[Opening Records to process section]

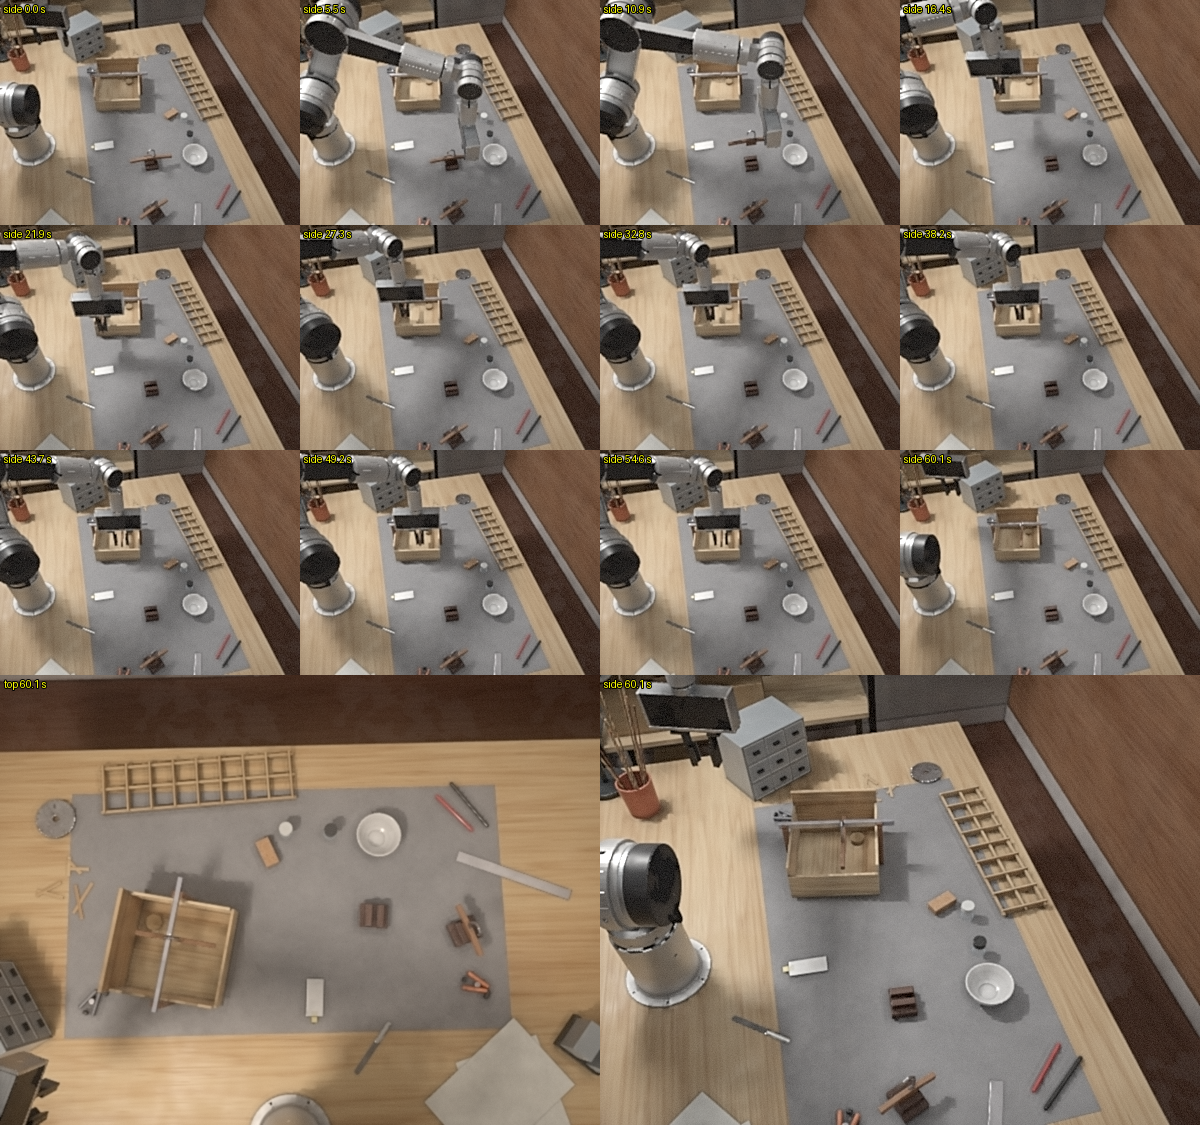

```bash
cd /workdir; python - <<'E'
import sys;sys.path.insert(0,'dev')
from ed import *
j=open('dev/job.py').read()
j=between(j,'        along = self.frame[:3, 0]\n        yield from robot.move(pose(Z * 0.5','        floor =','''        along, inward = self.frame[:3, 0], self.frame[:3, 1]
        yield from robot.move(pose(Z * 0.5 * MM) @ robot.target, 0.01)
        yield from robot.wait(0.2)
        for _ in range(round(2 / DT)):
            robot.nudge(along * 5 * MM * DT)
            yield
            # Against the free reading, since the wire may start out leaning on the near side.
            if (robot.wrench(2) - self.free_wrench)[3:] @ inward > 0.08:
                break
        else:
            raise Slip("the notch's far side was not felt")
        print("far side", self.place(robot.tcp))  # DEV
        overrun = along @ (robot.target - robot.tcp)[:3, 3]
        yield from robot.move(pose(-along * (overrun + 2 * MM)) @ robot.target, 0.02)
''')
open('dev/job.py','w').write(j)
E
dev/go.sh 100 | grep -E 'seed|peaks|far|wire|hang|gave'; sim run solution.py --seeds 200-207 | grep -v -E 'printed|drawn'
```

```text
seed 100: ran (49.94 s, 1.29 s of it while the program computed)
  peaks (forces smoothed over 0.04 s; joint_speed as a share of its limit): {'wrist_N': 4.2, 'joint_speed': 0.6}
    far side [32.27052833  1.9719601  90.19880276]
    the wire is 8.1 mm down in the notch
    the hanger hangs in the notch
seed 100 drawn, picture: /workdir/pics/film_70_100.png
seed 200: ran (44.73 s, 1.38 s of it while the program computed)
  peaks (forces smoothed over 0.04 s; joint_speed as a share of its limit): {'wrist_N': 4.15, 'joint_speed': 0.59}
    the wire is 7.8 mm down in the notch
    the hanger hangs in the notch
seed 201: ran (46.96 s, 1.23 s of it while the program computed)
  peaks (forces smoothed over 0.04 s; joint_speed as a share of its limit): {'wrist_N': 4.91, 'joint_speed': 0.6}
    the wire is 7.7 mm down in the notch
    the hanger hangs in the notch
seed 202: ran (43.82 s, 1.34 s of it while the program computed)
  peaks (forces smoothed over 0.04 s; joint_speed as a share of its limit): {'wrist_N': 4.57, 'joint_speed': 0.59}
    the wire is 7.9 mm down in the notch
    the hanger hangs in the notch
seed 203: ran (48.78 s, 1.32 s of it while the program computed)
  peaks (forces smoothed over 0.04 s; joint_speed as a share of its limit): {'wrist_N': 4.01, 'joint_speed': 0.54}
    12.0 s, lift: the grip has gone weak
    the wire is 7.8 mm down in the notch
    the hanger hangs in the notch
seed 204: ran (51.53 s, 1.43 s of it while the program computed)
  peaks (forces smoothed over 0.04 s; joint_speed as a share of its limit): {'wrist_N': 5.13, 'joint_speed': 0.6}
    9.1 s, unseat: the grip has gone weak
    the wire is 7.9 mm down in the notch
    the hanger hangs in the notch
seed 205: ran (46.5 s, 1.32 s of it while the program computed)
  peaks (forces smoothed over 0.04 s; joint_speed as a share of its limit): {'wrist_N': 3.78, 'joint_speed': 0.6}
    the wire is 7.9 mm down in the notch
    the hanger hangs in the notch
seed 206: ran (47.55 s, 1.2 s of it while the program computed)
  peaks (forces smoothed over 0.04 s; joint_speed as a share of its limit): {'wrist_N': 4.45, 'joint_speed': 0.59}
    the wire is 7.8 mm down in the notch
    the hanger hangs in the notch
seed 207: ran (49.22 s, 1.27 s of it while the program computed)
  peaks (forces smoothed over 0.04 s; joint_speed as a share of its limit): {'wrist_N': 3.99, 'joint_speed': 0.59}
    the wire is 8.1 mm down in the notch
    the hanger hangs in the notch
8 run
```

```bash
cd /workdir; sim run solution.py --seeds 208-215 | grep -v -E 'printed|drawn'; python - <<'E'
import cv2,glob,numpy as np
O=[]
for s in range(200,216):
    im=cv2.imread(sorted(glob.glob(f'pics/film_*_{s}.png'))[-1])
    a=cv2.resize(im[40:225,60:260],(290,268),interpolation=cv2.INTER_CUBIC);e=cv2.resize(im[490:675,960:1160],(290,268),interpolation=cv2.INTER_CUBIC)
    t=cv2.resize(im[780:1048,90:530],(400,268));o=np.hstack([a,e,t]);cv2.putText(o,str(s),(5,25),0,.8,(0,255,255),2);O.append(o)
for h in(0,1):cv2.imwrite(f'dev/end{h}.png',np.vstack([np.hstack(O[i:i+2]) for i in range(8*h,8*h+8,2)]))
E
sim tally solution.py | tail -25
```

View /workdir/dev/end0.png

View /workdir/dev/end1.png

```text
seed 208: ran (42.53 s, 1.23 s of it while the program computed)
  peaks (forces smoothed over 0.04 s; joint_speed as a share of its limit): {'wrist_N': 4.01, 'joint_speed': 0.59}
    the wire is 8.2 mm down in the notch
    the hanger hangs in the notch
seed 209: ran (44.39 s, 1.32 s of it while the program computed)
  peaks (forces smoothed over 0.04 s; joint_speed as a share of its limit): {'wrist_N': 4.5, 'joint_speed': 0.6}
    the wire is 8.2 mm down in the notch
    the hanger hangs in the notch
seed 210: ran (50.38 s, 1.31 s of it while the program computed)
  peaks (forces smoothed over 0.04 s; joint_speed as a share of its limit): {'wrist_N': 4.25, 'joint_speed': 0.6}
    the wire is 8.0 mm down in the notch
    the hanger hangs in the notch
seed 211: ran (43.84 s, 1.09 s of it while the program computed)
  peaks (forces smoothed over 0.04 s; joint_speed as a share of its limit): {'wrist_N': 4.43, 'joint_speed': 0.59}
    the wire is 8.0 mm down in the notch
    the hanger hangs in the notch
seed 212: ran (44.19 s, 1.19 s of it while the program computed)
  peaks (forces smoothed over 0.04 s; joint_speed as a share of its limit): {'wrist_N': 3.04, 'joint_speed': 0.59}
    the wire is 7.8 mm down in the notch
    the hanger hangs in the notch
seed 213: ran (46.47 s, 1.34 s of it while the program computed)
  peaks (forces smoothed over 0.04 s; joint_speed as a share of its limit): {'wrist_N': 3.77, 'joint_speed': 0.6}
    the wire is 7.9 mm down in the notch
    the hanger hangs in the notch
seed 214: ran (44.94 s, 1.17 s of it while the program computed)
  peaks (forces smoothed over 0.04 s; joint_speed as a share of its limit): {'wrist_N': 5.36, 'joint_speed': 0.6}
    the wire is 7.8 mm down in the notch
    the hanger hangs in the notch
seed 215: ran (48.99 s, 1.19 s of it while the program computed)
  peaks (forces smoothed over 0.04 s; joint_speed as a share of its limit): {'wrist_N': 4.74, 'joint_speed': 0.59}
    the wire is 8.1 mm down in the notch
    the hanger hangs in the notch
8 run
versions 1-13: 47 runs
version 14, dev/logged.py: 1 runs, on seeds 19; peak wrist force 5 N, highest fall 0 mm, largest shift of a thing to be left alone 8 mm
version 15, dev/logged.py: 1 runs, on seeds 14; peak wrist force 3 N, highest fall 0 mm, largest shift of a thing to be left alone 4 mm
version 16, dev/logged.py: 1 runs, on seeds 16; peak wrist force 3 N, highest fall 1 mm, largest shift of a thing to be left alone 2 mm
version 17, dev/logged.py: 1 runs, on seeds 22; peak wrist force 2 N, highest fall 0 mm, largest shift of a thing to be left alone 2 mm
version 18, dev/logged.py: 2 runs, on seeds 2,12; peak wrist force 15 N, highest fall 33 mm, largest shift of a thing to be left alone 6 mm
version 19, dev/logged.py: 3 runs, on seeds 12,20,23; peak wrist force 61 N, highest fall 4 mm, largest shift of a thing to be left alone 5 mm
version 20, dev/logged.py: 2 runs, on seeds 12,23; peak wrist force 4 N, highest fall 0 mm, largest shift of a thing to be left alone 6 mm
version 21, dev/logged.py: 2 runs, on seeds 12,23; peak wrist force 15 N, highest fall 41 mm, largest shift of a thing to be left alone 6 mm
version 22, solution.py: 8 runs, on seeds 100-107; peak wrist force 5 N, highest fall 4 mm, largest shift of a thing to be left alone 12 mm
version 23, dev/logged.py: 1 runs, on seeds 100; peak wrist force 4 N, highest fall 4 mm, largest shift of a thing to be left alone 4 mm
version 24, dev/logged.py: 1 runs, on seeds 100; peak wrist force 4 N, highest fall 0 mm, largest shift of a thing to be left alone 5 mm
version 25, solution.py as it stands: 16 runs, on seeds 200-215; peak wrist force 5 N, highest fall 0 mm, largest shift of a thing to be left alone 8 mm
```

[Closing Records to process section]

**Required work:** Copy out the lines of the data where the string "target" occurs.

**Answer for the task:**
        yield from robot.move(pose(Z * 0.5 * MM) @ robot.target, 0.01)
        overrun = along @ (robot.target - robot.tcp)[:3, 3]
        yield from robot.move(pose(-along * (overrun + 2 * MM)) @ robot.target, 0.02)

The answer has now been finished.